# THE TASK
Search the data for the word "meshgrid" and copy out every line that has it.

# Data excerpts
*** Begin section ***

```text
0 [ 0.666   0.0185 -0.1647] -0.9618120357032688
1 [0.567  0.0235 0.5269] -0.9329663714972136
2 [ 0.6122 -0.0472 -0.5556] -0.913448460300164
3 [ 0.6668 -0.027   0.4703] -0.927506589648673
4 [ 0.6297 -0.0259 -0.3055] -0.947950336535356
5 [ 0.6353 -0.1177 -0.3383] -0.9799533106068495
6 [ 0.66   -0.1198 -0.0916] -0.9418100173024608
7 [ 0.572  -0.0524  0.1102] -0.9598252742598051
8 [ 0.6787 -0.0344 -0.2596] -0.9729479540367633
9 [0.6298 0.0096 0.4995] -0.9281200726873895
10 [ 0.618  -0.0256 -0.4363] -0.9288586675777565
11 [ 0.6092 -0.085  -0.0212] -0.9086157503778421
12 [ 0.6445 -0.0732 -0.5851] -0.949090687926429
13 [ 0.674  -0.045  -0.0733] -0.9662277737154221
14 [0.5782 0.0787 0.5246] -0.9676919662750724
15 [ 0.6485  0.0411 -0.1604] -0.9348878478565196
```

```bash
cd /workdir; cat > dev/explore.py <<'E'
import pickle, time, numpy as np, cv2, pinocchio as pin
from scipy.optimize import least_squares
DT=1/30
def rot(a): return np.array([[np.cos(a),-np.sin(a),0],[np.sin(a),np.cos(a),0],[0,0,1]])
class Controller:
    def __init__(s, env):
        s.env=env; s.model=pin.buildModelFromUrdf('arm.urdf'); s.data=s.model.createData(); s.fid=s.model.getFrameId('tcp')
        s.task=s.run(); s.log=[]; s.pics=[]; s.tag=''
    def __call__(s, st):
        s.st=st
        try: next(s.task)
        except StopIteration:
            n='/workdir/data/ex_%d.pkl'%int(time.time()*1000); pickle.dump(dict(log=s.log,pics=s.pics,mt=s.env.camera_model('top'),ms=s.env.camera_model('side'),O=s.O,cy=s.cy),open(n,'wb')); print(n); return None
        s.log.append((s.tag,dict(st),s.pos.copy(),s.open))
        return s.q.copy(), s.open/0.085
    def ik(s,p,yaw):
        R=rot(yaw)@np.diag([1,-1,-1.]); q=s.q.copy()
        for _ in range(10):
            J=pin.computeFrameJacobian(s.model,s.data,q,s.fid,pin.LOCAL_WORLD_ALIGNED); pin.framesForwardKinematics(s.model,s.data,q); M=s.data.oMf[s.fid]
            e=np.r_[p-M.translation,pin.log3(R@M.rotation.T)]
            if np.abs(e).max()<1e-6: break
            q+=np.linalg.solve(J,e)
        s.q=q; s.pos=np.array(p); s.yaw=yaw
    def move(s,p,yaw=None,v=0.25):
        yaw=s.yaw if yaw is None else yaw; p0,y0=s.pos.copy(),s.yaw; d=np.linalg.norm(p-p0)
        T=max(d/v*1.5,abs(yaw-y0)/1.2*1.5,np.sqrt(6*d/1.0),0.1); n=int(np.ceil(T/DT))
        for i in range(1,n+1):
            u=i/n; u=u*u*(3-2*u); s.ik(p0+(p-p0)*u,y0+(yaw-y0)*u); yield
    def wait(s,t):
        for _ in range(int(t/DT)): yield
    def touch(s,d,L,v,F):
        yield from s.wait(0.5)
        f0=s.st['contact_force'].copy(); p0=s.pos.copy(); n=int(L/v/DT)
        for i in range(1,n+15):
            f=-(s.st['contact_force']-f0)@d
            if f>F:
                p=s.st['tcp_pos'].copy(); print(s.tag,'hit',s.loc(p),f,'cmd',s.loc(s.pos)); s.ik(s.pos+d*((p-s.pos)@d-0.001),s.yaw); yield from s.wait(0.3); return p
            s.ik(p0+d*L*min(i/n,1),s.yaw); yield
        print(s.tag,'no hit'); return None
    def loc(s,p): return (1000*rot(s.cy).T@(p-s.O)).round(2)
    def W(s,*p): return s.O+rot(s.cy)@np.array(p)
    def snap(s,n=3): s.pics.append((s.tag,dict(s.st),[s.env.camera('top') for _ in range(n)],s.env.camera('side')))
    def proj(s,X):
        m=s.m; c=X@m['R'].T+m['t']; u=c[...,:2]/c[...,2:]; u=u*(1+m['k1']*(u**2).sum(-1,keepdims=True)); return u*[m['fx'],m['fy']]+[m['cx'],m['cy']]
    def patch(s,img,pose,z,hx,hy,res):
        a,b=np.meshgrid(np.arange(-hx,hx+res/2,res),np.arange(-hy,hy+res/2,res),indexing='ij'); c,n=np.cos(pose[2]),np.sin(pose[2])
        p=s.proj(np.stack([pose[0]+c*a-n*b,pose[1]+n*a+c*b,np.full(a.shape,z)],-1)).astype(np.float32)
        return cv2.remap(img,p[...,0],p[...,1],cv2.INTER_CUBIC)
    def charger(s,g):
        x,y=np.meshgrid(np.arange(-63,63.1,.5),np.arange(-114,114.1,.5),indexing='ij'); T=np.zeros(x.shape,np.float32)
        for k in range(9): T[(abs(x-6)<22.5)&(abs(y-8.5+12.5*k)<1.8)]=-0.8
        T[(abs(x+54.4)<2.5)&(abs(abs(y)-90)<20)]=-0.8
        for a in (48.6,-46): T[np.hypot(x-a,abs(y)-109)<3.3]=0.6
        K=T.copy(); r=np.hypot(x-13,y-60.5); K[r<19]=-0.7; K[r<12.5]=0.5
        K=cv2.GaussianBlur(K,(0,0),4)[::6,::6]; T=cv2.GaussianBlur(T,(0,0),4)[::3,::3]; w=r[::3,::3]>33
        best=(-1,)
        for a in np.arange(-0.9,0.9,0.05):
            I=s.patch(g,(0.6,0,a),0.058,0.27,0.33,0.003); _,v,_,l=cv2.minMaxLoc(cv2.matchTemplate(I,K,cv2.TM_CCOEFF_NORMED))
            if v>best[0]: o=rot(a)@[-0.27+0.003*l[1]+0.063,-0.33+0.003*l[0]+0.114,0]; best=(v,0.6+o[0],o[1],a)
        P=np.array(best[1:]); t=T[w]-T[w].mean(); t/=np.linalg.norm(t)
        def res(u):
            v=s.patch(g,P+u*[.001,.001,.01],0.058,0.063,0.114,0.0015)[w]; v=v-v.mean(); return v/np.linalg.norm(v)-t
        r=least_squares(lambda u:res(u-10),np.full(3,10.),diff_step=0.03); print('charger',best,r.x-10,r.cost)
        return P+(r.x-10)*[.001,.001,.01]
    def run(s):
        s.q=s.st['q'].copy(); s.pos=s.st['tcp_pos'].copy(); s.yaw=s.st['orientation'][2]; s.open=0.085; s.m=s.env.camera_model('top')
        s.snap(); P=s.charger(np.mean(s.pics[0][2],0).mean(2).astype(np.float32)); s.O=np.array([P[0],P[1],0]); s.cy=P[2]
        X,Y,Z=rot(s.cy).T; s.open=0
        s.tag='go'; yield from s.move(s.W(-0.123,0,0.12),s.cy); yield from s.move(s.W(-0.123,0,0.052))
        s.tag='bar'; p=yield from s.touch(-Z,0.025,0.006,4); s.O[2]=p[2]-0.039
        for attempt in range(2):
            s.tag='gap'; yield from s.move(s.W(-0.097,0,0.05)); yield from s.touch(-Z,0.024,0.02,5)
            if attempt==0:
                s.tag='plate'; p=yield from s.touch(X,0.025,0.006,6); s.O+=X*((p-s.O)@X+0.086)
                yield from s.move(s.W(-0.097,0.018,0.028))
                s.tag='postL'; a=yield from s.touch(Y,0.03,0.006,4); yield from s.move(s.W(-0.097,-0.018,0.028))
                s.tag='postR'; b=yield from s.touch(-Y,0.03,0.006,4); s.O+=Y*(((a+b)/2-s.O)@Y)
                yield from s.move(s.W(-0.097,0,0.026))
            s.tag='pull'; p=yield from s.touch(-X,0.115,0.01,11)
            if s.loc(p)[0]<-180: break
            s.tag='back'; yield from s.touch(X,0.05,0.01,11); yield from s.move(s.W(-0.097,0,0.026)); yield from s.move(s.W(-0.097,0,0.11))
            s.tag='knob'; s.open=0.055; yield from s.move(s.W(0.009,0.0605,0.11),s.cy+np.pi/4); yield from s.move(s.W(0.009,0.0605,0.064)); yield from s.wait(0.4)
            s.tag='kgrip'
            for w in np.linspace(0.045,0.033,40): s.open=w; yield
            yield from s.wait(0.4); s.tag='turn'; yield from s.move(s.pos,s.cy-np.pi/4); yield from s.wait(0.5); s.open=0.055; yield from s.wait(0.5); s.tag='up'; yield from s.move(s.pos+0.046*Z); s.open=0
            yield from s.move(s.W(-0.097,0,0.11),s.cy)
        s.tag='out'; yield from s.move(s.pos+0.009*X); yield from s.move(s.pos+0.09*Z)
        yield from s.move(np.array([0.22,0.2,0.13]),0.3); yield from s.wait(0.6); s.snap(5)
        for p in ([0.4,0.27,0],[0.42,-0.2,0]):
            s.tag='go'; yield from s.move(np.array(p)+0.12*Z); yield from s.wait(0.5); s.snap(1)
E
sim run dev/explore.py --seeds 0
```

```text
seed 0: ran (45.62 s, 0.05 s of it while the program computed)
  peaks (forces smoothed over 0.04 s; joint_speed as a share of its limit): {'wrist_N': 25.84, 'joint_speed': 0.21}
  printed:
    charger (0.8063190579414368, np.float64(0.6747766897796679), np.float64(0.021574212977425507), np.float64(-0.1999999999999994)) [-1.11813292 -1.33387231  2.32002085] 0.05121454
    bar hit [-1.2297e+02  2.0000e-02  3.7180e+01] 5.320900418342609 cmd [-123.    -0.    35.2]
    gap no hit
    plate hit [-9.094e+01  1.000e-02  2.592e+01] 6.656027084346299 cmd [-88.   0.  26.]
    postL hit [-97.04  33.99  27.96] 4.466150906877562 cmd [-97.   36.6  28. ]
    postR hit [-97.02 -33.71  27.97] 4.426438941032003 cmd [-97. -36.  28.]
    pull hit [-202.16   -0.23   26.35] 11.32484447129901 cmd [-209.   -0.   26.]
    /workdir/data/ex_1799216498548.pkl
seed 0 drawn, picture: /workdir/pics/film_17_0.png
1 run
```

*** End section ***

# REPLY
        a,b=np.meshgrid(np.arange(-hx,hx+res/2,res),np.arange(-hy,hy+res/2,res),indexing='ij'); c,n=np.cos(pose[2]),np.sin(pose[2])
        x,y=np.meshgrid(np.arange(-63,63.1,.5),np.arange(-114,114.1,.5),indexing='ij'); T=np.zeros(x.shape,np.float32)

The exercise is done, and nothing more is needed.